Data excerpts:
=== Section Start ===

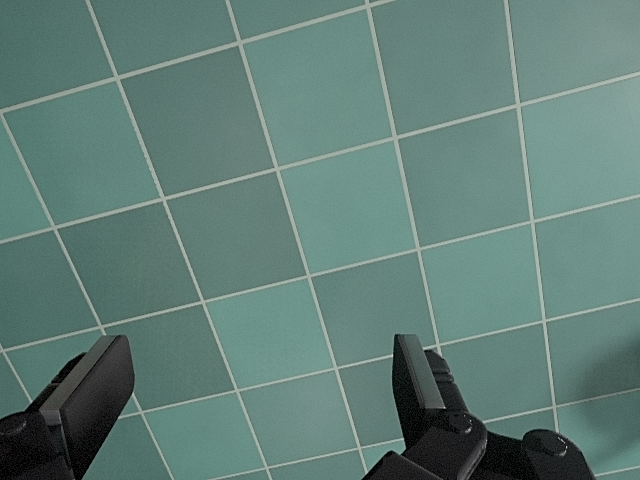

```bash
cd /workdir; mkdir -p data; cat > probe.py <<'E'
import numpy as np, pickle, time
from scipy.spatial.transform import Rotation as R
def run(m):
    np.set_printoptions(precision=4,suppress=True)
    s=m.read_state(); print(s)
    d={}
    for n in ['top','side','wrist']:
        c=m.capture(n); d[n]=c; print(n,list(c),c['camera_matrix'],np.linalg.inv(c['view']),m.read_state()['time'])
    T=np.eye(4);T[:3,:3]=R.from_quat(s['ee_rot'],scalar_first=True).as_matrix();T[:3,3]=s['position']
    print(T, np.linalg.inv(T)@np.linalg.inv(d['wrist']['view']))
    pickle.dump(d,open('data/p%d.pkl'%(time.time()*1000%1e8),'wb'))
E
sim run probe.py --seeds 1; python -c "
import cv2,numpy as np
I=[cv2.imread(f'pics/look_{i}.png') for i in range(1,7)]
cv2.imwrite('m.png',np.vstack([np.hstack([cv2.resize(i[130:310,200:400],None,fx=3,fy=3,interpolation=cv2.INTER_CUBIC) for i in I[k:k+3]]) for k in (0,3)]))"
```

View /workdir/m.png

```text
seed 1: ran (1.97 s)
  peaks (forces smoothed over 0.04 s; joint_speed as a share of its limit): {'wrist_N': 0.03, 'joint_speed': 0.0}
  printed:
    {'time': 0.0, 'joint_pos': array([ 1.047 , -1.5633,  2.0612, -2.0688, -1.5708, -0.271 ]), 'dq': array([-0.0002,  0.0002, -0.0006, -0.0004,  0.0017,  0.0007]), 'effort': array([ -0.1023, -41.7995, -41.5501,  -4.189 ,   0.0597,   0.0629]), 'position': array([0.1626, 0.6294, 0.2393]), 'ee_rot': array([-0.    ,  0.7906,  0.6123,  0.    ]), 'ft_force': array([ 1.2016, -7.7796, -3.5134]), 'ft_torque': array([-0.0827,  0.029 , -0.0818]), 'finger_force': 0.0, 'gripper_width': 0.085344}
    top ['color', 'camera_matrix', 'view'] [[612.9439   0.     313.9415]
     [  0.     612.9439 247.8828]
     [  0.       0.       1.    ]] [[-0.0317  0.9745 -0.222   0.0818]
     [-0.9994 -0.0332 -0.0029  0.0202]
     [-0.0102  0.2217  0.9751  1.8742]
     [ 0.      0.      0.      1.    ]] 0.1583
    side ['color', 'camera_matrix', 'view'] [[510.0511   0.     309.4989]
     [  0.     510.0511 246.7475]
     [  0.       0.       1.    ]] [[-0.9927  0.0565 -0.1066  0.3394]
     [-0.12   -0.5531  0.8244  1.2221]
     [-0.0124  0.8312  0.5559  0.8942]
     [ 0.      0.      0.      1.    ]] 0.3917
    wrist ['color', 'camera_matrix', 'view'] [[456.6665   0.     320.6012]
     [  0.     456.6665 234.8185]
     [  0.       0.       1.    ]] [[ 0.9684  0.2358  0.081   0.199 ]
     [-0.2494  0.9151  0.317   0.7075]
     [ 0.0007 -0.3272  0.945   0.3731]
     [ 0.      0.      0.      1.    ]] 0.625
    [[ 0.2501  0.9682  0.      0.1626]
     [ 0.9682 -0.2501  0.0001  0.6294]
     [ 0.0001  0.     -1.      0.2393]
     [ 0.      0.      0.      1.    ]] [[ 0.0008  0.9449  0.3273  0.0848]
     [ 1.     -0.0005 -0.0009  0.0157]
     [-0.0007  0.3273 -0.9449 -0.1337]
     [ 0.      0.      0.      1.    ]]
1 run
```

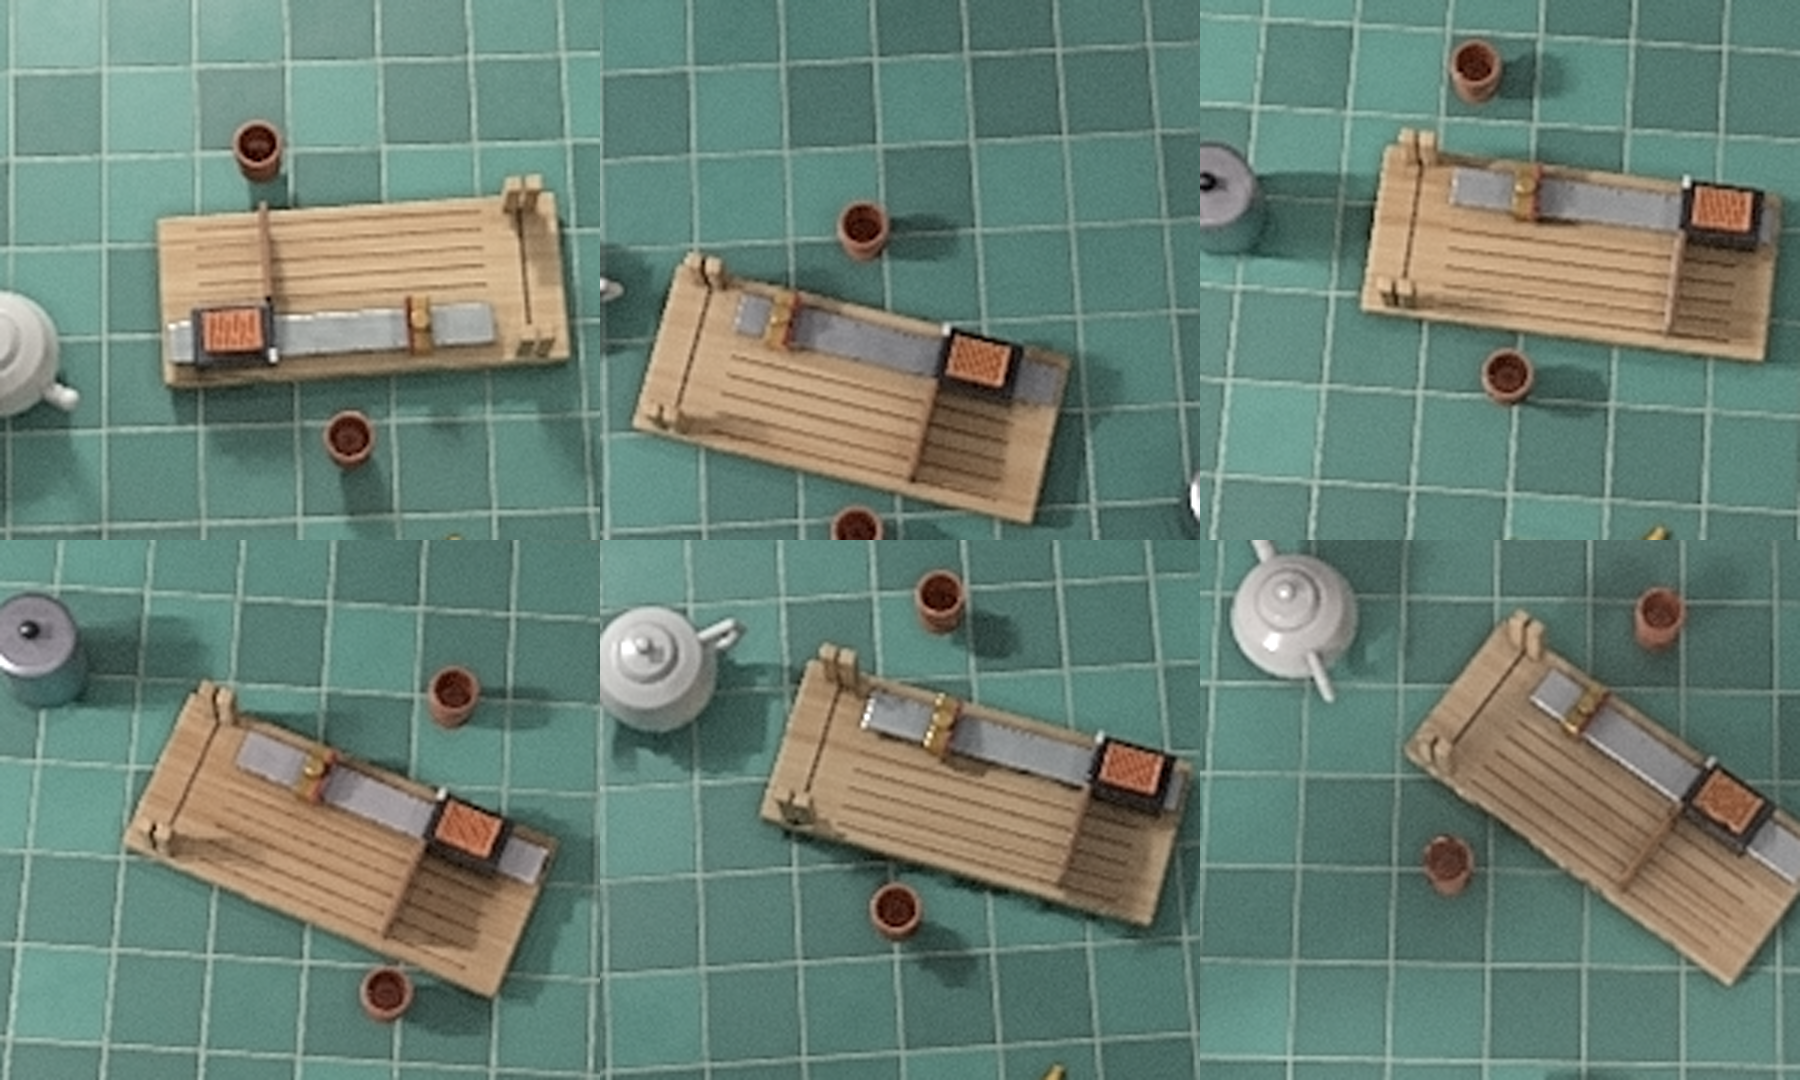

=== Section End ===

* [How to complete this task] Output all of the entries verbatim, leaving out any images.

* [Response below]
```bash
cd /workdir; mkdir -p data; cat > probe.py <<'E'
import numpy as np, pickle, time
from scipy.spatial.transform import Rotation as R
def run(m):
    np.set_printoptions(precision=4,suppress=True)
    s=m.read_state(); print(s)
    d={}
    for n in ['top','side','wrist']:
        c=m.capture(n); d[n]=c; print(n,list(c),c['camera_matrix'],np.linalg.inv(c['view']),m.read_state()['time'])
    T=np.eye(4);T[:3,:3]=R.from_quat(s['ee_rot'],scalar_first=True).as_matrix();T[:3,3]=s['position']
    print(T, np.linalg.inv(T)@np.linalg.inv(d['wrist']['view']))
    pickle.dump(d,open('data/p%d.pkl'%(time.time()*1000%1e8),'wb'))
E
sim run probe.py --seeds 1; python -c "
import cv2,numpy as np
I=[cv2.imread(f'pics/look_{i}.png') for i in range(1,7)]
cv2.imwrite('m.png',np.vstack([np.hstack([cv2.resize(i[130:310,200:400],None,fx=3,fy=3,interpolation=cv2.INTER_CUBIC) for i in I[k:k+3]]) for k in (0,3)]))"
```

View /workdir/m.png

```text
seed 1: ran (1.97 s)
  peaks (forces smoothed over 0.04 s; joint_speed as a share of its limit): {'wrist_N': 0.03, 'joint_speed': 0.0}
  printed:
    {'time': 0.0, 'joint_pos': array([ 1.047 , -1.5633,  2.0612, -2.0688, -1.5708, -0.271 ]), 'dq': array([-0.0002,  0.0002, -0.0006, -0.0004,  0.0017,  0.0007]), 'effort': array([ -0.1023, -41.7995, -41.5501,  -4.189 ,   0.0597,   0.0629]), 'position': array([0.1626, 0.6294, 0.2393]), 'ee_rot': array([-0.    ,  0.7906,  0.6123,  0.    ]), 'ft_force': array([ 1.2016, -7.7796, -3.5134]), 'ft_torque': array([-0.0827,  0.029 , -0.0818]), 'finger_force': 0.0, 'gripper_width': 0.085344}
    top ['color', 'camera_matrix', 'view'] [[612.9439   0.     313.9415]
     [  0.     612.9439 247.8828]
     [  0.       0.       1.    ]] [[-0.0317  0.9745 -0.222   0.0818]
     [-0.9994 -0.0332 -0.0029  0.0202]
     [-0.0102  0.2217  0.9751  1.8742]
     [ 0.      0.      0.      1.    ]] 0.1583
    side ['color', 'camera_matrix', 'view'] [[510.0511   0.     309.4989]
     [  0.     510.0511 246.7475]
     [  0.       0.       1.    ]] [[-0.9927  0.0565 -0.1066  0.3394]
     [-0.12   -0.5531  0.8244  1.2221]
     [-0.0124  0.8312  0.5559  0.8942]
     [ 0.      0.      0.      1.    ]] 0.3917
    wrist ['color', 'camera_matrix', 'view'] [[456.6665   0.     320.6012]
     [  0.     456.6665 234.8185]
     [  0.       0.       1.    ]] [[ 0.9684  0.2358  0.081   0.199 ]
     [-0.2494  0.9151  0.317   0.7075]
     [ 0.0007 -0.3272  0.945   0.3731]
     [ 0.      0.      0.      1.    ]] 0.625
    [[ 0.2501  0.9682  0.      0.1626]
     [ 0.9682 -0.2501  0.0001  0.6294]
     [ 0.0001  0.     -1.      0.2393]
     [ 0.      0.      0.      1.    ]] [[ 0.0008  0.9449  0.3273  0.0848]
     [ 1.     -0.0005 -0.0009  0.0157]
     [-0.0007  0.3273 -0.9449 -0.1337]
     [ 0.      0.      0.      1.    ]]
1 run
```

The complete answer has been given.